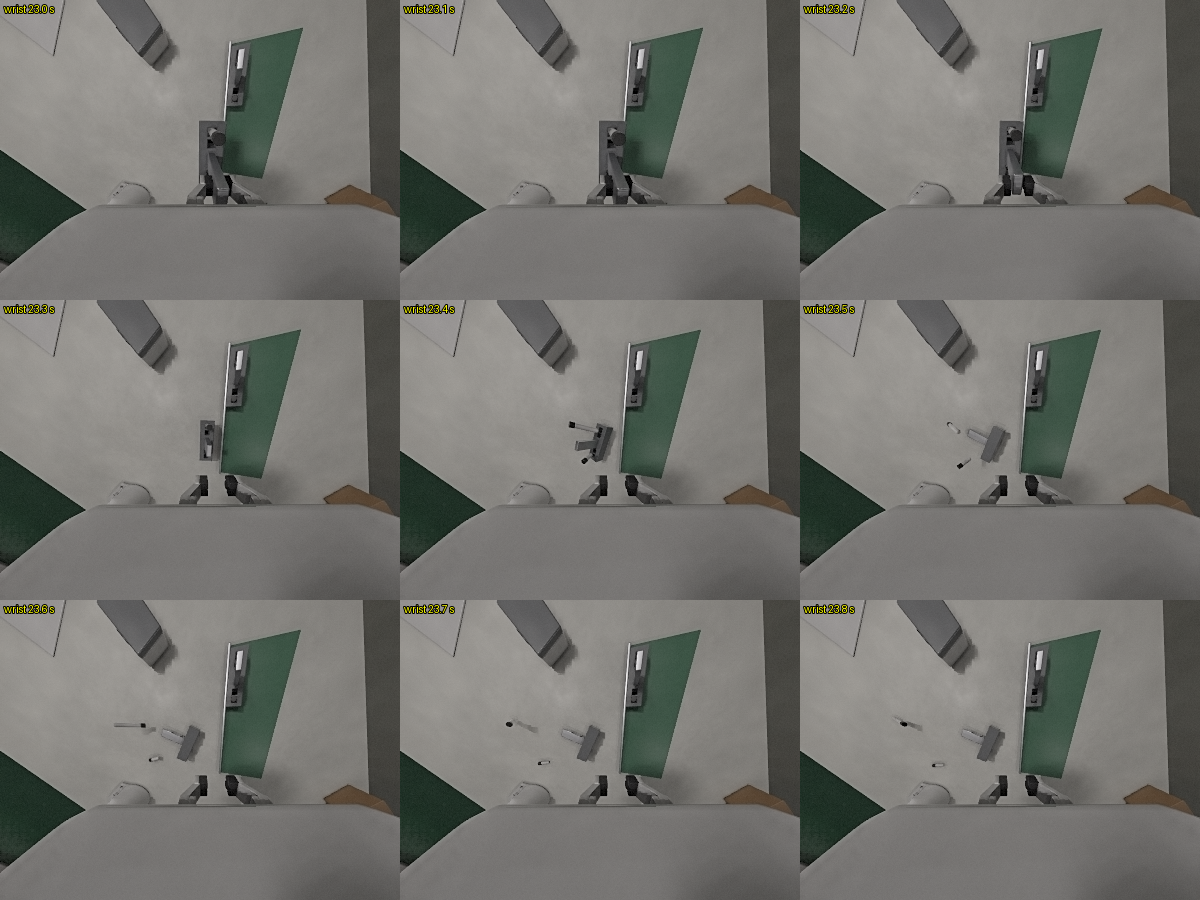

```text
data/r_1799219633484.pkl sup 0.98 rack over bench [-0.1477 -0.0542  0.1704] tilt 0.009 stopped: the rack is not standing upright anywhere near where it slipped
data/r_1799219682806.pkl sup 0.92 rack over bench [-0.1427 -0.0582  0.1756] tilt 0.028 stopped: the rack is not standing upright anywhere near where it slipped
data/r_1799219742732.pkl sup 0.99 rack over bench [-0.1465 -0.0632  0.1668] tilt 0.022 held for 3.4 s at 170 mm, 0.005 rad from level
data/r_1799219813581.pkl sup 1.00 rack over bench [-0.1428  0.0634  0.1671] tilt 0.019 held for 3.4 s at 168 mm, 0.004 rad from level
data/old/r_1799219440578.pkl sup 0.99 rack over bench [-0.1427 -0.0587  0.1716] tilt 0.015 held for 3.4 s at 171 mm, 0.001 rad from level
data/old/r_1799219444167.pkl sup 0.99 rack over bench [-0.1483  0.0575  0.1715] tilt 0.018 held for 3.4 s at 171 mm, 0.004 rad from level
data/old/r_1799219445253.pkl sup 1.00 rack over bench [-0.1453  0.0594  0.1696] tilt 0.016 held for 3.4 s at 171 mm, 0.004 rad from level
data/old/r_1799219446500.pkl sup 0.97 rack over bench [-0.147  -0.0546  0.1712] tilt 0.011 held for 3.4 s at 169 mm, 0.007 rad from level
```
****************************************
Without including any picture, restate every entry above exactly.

```text
data/r_1799219633484.pkl sup 0.98 rack over bench [-0.1477 -0.0542  0.1704] tilt 0.009 stopped: the rack is not standing upright anywhere near where it slipped
data/r_1799219682806.pkl sup 0.92 rack over bench [-0.1427 -0.0582  0.1756] tilt 0.028 stopped: the rack is not standing upright anywhere near where it slipped
data/r_1799219742732.pkl sup 0.99 rack over bench [-0.1465 -0.0632  0.1668] tilt 0.022 held for 3.4 s at 170 mm, 0.005 rad from level
data/r_1799219813581.pkl sup 1.00 rack over bench [-0.1428  0.0634  0.1671] tilt 0.019 held for 3.4 s at 168 mm, 0.004 rad from level
data/old/r_1799219440578.pkl sup 0.99 rack over bench [-0.1427 -0.0587  0.1716] tilt 0.015 held for 3.4 s at 171 mm, 0.001 rad from level
data/old/r_1799219444167.pkl sup 0.99 rack over bench [-0.1483  0.0575  0.1715] tilt 0.018 held for 3.4 s at 171 mm, 0.004 rad from level
data/old/r_1799219445253.pkl sup 1.00 rack over bench [-0.1453  0.0594  0.1696] tilt 0.016 held for 3.4 s at 171 mm, 0.004 rad from level
data/old/r_1799219446500.pkl sup 0.97 rack over bench [-0.147  -0.0546  0.1712] tilt 0.011 held for 3.4 s at 169 mm, 0.007 rad from level
```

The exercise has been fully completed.